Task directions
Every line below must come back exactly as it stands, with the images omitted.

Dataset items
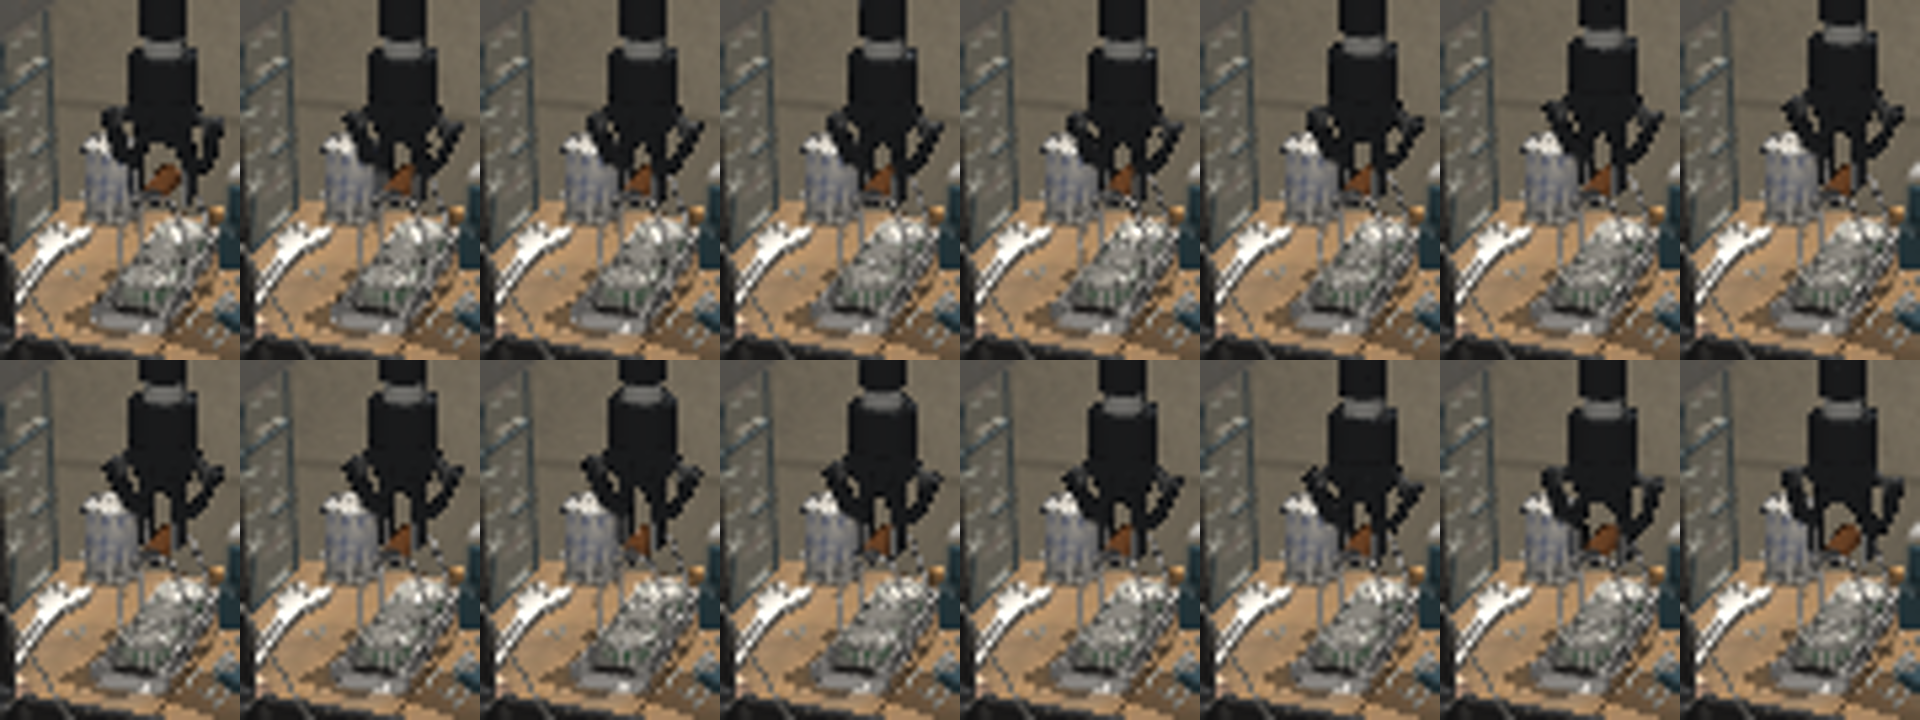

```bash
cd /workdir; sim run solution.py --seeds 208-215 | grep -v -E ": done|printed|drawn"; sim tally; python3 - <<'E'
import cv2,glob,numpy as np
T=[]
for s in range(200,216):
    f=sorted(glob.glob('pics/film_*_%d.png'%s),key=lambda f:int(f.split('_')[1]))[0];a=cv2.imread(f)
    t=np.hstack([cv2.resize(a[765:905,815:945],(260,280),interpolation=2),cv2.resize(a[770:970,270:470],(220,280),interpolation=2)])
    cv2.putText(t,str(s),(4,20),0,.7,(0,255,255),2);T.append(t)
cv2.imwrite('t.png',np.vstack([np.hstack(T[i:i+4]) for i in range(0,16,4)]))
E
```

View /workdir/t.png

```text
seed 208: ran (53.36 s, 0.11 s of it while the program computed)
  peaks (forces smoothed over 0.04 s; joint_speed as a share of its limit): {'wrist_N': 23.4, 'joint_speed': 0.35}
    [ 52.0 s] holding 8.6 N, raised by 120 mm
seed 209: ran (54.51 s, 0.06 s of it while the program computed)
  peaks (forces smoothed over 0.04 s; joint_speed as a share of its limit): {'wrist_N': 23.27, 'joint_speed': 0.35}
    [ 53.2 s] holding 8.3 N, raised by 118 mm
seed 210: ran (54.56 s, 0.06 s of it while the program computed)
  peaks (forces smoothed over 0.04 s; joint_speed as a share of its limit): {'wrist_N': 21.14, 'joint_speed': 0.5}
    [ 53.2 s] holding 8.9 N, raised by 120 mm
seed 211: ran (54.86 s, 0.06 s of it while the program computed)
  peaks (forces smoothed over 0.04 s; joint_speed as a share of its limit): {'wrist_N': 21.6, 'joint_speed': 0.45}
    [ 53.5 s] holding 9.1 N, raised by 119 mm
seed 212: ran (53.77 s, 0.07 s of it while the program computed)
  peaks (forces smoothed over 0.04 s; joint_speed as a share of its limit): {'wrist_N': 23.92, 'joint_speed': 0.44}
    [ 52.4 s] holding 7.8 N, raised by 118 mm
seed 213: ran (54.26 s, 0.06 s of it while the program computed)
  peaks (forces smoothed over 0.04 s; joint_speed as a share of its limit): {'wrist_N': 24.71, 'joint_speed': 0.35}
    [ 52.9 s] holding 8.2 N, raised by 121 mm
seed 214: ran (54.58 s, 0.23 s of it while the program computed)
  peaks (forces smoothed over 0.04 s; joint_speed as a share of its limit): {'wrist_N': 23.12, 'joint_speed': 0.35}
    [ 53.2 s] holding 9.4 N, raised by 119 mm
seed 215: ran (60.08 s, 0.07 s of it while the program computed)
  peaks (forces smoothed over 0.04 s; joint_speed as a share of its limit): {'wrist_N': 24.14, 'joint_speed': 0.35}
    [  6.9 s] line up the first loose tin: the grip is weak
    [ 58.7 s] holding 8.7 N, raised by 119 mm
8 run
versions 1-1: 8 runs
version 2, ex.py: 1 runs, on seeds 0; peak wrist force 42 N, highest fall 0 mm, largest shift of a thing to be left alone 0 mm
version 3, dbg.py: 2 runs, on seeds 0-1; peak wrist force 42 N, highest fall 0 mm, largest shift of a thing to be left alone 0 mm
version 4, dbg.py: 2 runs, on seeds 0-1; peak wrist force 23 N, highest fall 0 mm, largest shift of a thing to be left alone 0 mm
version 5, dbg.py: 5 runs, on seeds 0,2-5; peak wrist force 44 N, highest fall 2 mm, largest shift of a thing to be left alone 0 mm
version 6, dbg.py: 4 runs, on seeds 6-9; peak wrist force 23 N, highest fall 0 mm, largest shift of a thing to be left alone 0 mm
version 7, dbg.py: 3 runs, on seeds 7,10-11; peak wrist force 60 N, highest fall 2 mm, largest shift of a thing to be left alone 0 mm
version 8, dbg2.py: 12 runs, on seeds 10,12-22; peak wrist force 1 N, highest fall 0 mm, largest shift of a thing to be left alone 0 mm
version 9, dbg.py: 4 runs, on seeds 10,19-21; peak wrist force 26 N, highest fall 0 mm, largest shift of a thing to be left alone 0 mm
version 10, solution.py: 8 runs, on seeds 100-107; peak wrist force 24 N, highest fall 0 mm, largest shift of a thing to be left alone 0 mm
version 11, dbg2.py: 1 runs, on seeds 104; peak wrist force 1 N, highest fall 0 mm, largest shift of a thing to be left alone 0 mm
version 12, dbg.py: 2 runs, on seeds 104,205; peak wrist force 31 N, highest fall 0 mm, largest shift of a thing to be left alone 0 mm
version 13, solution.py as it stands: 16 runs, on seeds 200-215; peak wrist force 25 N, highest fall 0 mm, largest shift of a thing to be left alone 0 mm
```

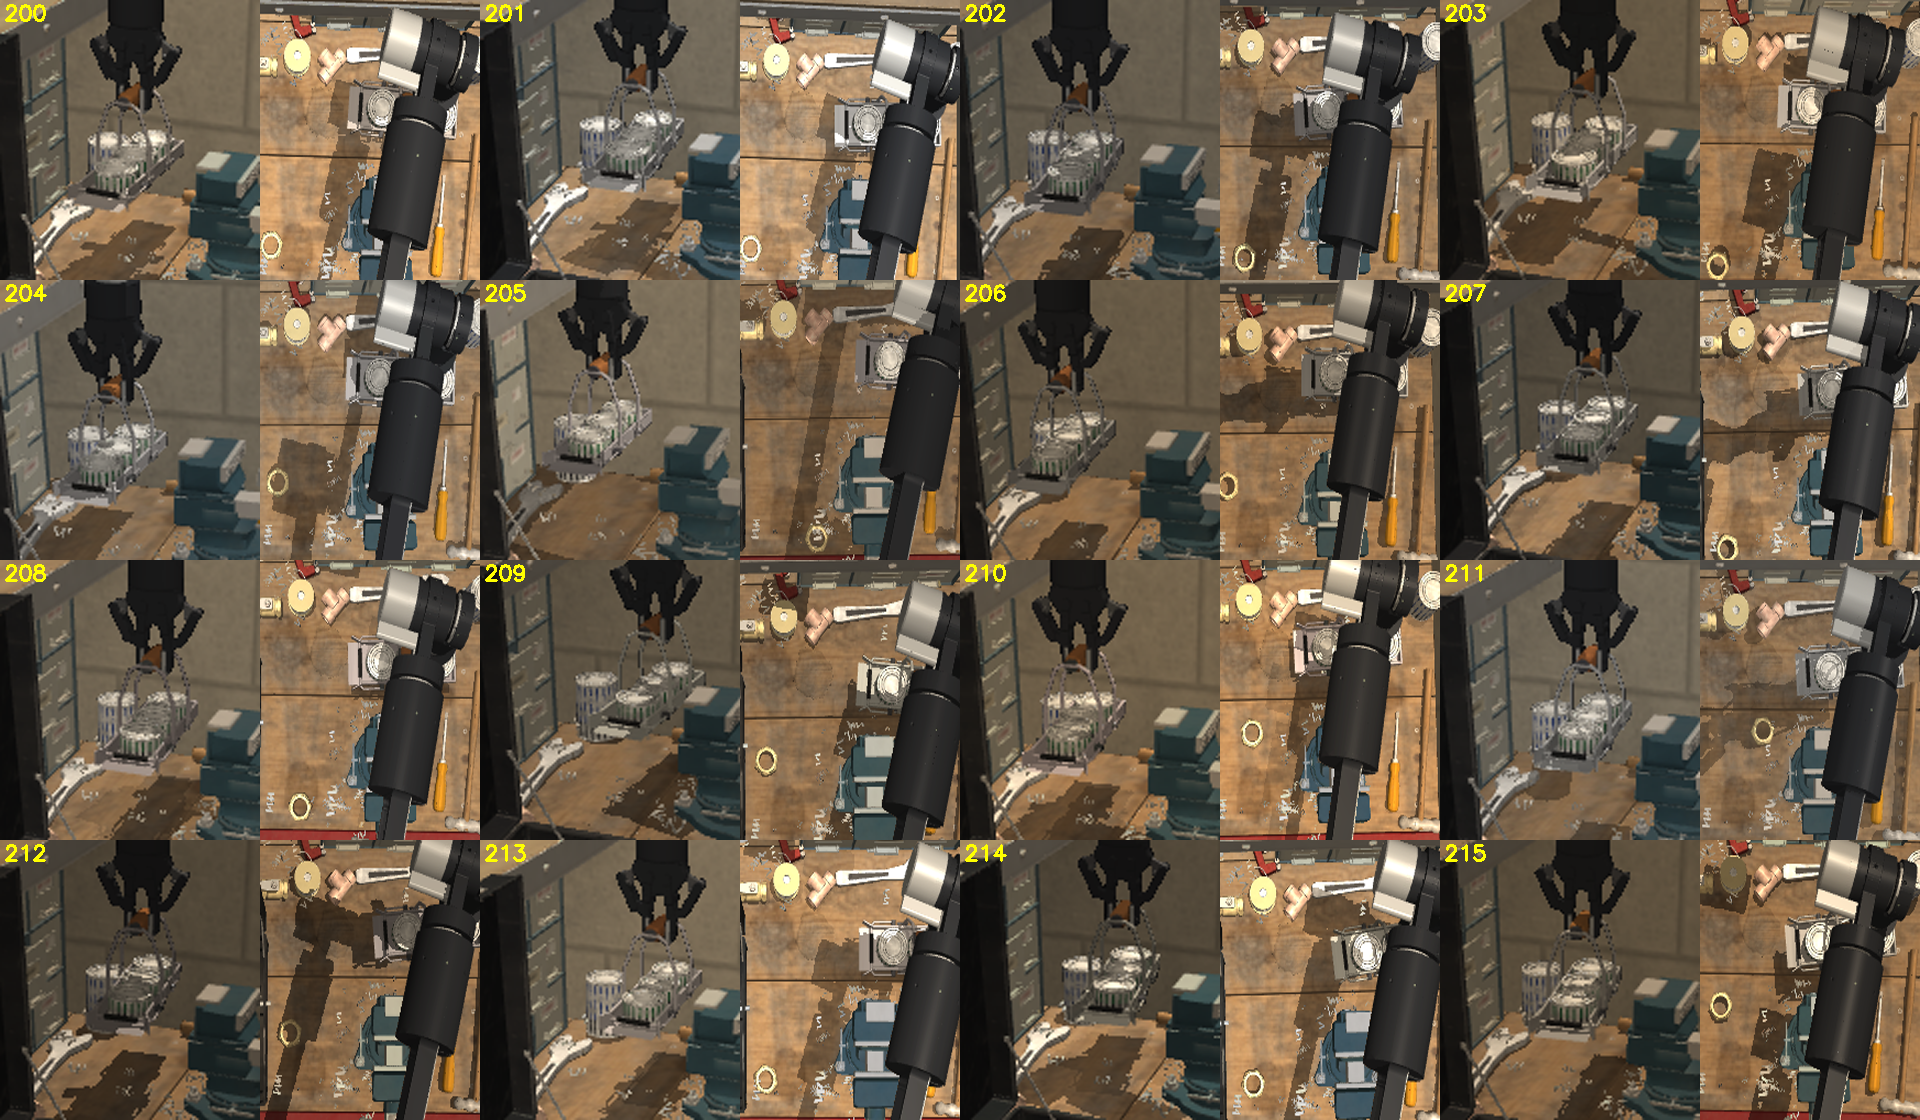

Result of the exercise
```bash
cd /workdir; sim run solution.py --seeds 208-215 | grep -v -E ": done|printed|drawn"; sim tally; python3 - <<'E'
import cv2,glob,numpy as np
T=[]
for s in range(200,216):
    f=sorted(glob.glob('pics/film_*_%d.png'%s),key=lambda f:int(f.split('_')[1]))[0];a=cv2.imread(f)
    t=np.hstack([cv2.resize(a[765:905,815:945],(260,280),interpolation=2),cv2.resize(a[770:970,270:470],(220,280),interpolation=2)])
    cv2.putText(t,str(s),(4,20),0,.7,(0,255,255),2);T.append(t)
cv2.imwrite('t.png',np.vstack([np.hstack(T[i:i+4]) for i in range(0,16,4)]))
E
```

View /workdir/t.png

```text
seed 208: ran (53.36 s, 0.11 s of it while the program computed)
  peaks (forces smoothed over 0.04 s; joint_speed as a share of its limit): {'wrist_N': 23.4, 'joint_speed': 0.35}
    [ 52.0 s] holding 8.6 N, raised by 120 mm
seed 209: ran (54.51 s, 0.06 s of it while the program computed)
  peaks (forces smoothed over 0.04 s; joint_speed as a share of its limit): {'wrist_N': 23.27, 'joint_speed': 0.35}
    [ 53.2 s] holding 8.3 N, raised by 118 mm
seed 210: ran (54.56 s, 0.06 s of it while the program computed)
  peaks (forces smoothed over 0.04 s; joint_speed as a share of its limit): {'wrist_N': 21.14, 'joint_speed': 0.5}
    [ 53.2 s] holding 8.9 N, raised by 120 mm
seed 211: ran (54.86 s, 0.06 s of it while the program computed)
  peaks (forces smoothed over 0.04 s; joint_speed as a share of its limit): {'wrist_N': 21.6, 'joint_speed': 0.45}
    [ 53.5 s] holding 9.1 N, raised by 119 mm
seed 212: ran (53.77 s, 0.07 s of it while the program computed)
  peaks (forces smoothed over 0.04 s; joint_speed as a share of its limit): {'wrist_N': 23.92, 'joint_speed': 0.44}
    [ 52.4 s] holding 7.8 N, raised by 118 mm
seed 213: ran (54.26 s, 0.06 s of it while the program computed)
  peaks (forces smoothed over 0.04 s; joint_speed as a share of its limit): {'wrist_N': 24.71, 'joint_speed': 0.35}
    [ 52.9 s] holding 8.2 N, raised by 121 mm
seed 214: ran (54.58 s, 0.23 s of it while the program computed)
  peaks (forces smoothed over 0.04 s; joint_speed as a share of its limit): {'wrist_N': 23.12, 'joint_speed': 0.35}
    [ 53.2 s] holding 9.4 N, raised by 119 mm
seed 215: ran (60.08 s, 0.07 s of it while the program computed)
  peaks (forces smoothed over 0.04 s; joint_speed as a share of its limit): {'wrist_N': 24.14, 'joint_speed': 0.35}
    [  6.9 s] line up the first loose tin: the grip is weak
    [ 58.7 s] holding 8.7 N, raised by 119 mm
8 run
versions 1-1: 8 runs
version 2, ex.py: 1 runs, on seeds 0; peak wrist force 42 N, highest fall 0 mm, largest shift of a thing to be left alone 0 mm
version 3, dbg.py: 2 runs, on seeds 0-1; peak wrist force 42 N, highest fall 0 mm, largest shift of a thing to be left alone 0 mm
version 4, dbg.py: 2 runs, on seeds 0-1; peak wrist force 23 N, highest fall 0 mm, largest shift of a thing to be left alone 0 mm
version 5, dbg.py: 5 runs, on seeds 0,2-5; peak wrist force 44 N, highest fall 2 mm, largest shift of a thing to be left alone 0 mm
version 6, dbg.py: 4 runs, on seeds 6-9; peak wrist force 23 N, highest fall 0 mm, largest shift of a thing to be left alone 0 mm
version 7, dbg.py: 3 runs, on seeds 7,10-11; peak wrist force 60 N, highest fall 2 mm, largest shift of a thing to be left alone 0 mm
version 8, dbg2.py: 12 runs, on seeds 10,12-22; peak wrist force 1 N, highest fall 0 mm, largest shift of a thing to be left alone 0 mm
version 9, dbg.py: 4 runs, on seeds 10,19-21; peak wrist force 26 N, highest fall 0 mm, largest shift of a thing to be left alone 0 mm
version 10, solution.py: 8 runs, on seeds 100-107; peak wrist force 24 N, highest fall 0 mm, largest shift of a thing to be left alone 0 mm
version 11, dbg2.py: 1 runs, on seeds 104; peak wrist force 1 N, highest fall 0 mm, largest shift of a thing to be left alone 0 mm
version 12, dbg.py: 2 runs, on seeds 104,205; peak wrist force 31 N, highest fall 0 mm, largest shift of a thing to be left alone 0 mm
version 13, solution.py as it stands: 16 runs, on seeds 200-215; peak wrist force 25 N, highest fall 0 mm, largest shift of a thing to be left alone 0 mm
```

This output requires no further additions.